In this course we will explore a number of topics in discrete geometry (often also called combinatorial geometry). Discrete geometry usually involve finite sets of points, lines, circles, planes, hyperplanes etc. One might ask the following questions: what is the largest number of regions into which n lines can partition the plane? Or n planes the 3-dimensional space? Given n points in the plane, what is the minimum number of distinct distances occurring between them?
Results from discrete geometry are indispensable as a foundation for any serious treatment of computational geometry and combinatorial optimization. In this course we will concentrate on these foundations, that is, on geometric results rather than algorithms. We will put an accent on active problem solving using the techniques we have learnt.

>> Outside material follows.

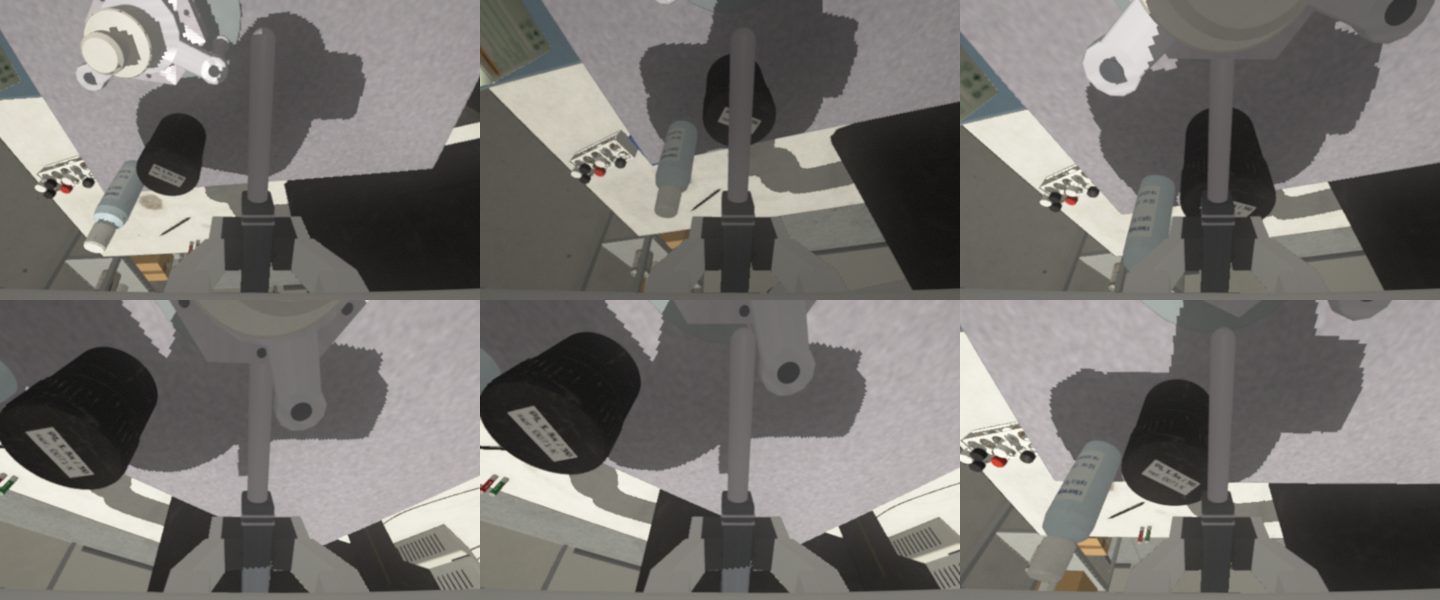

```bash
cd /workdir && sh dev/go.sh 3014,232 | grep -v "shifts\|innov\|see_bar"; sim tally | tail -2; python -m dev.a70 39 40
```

The following is a list of possible topics (but I will add and remove topics during the course):
The class meets Tuesdays and Thursdays from 13:00 to 14:30 in classroom 3444 in the EECS building. Lectures will be given in English. We sometimes have extra meetings to discuss the homework, on Wednesdays at 16:00 in classroom number 3.
Grading will be based on regular homeworks (see below), student participation, and possibly one or two quizzes (during normal class hours).

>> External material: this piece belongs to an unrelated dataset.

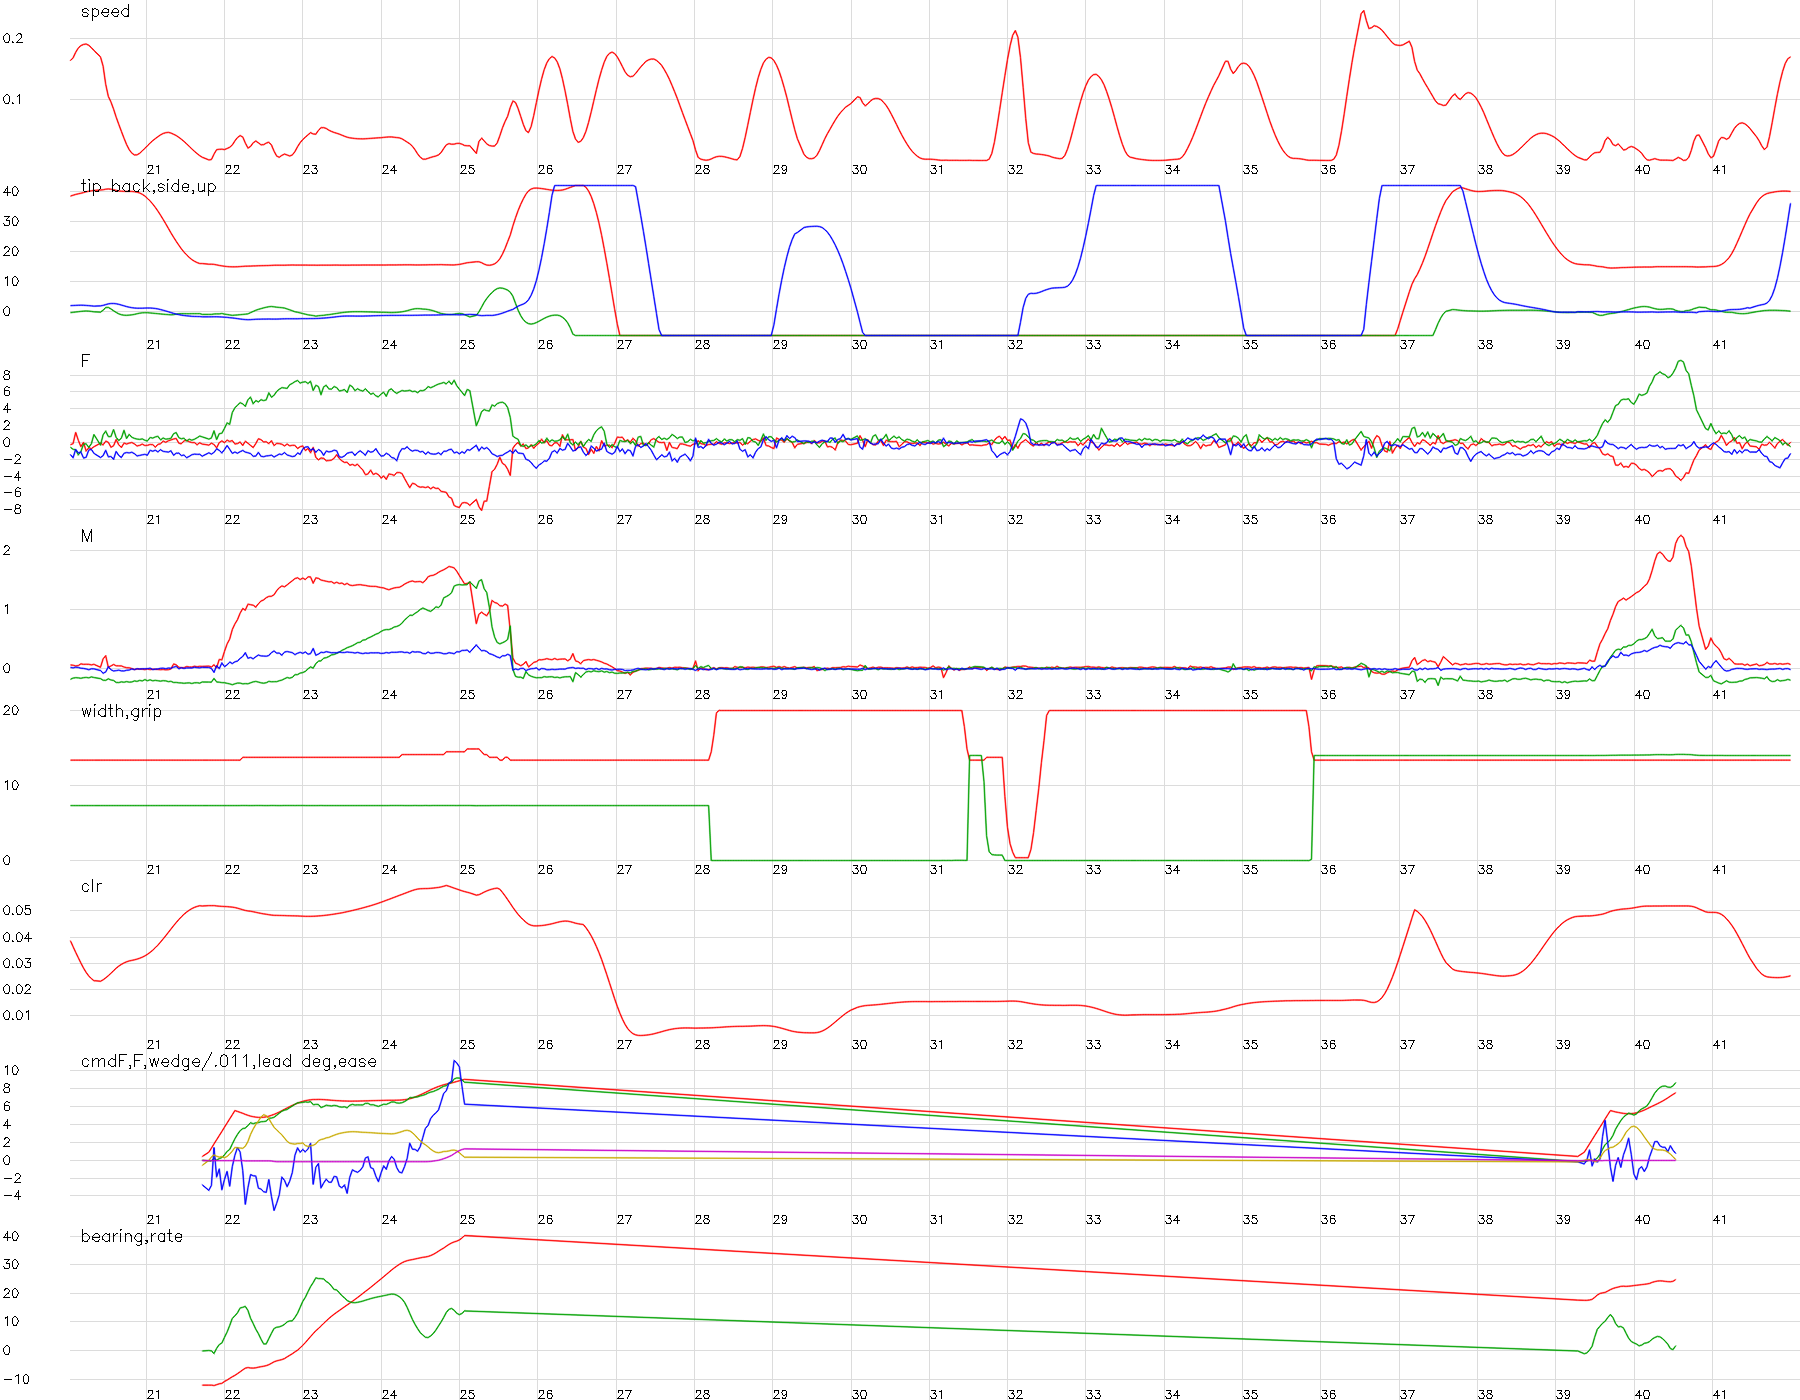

We will be using material from the following books. It is not necessary that students buy any of these books (if you take notes during the class).
The material covered in the lectures so far (extra Wednesday meetings are indicated in red):
| March 3 | Introduction to discrete geometry, convexity, convex combinations | 1.2 |
| March 8 | Radon's Lemma, Helly's Theorem and applications | 1.3 |
| March 10 | Solutions to homework 1, Center points | 1.4 |
| March 15 | Cancelled | |
| March 17 | Cancelled | |
| March 22 | Solutions to homework 2 | |
| March 24 | Minkowski's Theorem, duality | 2.1, 5.1 |
| March 29 | Duality of sets | 5.1 |
| April 1 | Convex polytopes, equivalence of H- and V- polytopes | 5.2 |
| April 5 | Arbor day | |
| April 6 | Solutions to homework 3 | |
| April 7 | Faces of convex polytopes | 5.3 |
| April 12 | Cyclic polytopes | 5.4 |
| April 13 | Solutions to homework 4 | |
| April 14 | Upper-bound theorem, power diagrams | 5.5, 5.7 |
| April 19 | Incidence problems | 4.1, 4.2 |
| April 21 | Midterm week | |
| April 26 | Midterm week | |
| April 28 | Crossing lemma, proof of Szemeredi-Trotter | 4.3 |
| May 3 | Distinct distances | 4.4 |
| May 4 | Solutions to homework 5 | |
| May 5 | Children's day | |
| May 10 | Proof of Szemeredi-Trotter using cutting lemma | 4.5, 4.6 |
| May 12 | Proof of tight cutting lemma; Introduction to Davenport-Schinzel sequences | 4.7, 7.1 |
| May 17 | Davenport-Schinzel sequences | 7.1, 7.3 |
| May 19 | Lower envelope of rays, single cell in arrangement of line segments; Introduction to Brunn-Minkowski | 12.2 |
| May 24 | Brunn-Minkowski theorem | 12.2 |
| May 25 | Solutions to homework 6 | |
| May 26 | Brunn-Minkowski application: overlap of convex sets | 12.2 |
| May 31 | Guest speaker: Antoine Vigneron Approximating a convex body | |
| June 2 | Partial and linear orders | 12.3 |
| June 7 | Cancelled (SoCG 2005) | |
| June 9 | Cancelled (SoCG 2005) | |
| June 14 | Solutions to homework 7 |
There will be a small homework assignment every week. You will have one week to complete the assignment. Homeworks have to be turned in in English, and must be submitted at the beginning of the lecture (on the day of the deadline). You must be able to explain your solution to a homework during the class.
One homework will be a slightly larger project (and you'll have more time to complete it).
Discussions with your fellow students and with me are encouraged (although it is probably a good idea to spend a few minutes to try to solve each problem by yourself first). Researching on the internet is highly discouraged. In any case, you must write up your solution by yourself, and you must acknowledge all sources used for your solution (webpages, books, discussions with other students).
I believe that it is important that graduate students do not just turn in a stack of papers and expect the professor to tell them what is correct and what isn't, but that they are capable of making an objective judgement themselves. This is especially true in mathematics (and therefore theoretical computer science). After all, a proof is a proof. You will know whether you have solved the problem after you have done it. In this course you will develop your skill in evaluating what you have done. We practice this self-evaluation, as follows:
On the top of the first sheet that you turn in, please put (a) your name and student number, (b) how much time you spent working on the homework, and (c) a little table like the following:
I will maintain your homework score based on this self-evaluation. Of course I will read and check the homeworks that have been turned in, and if I find that your self-judgement was too positive, I will deduct points for that problem.
The homework should take you not more than about three hours per week. I'm asking you to tell me how long you actually spent on it so that I can estimate the degree of difficulty and the workload of the course.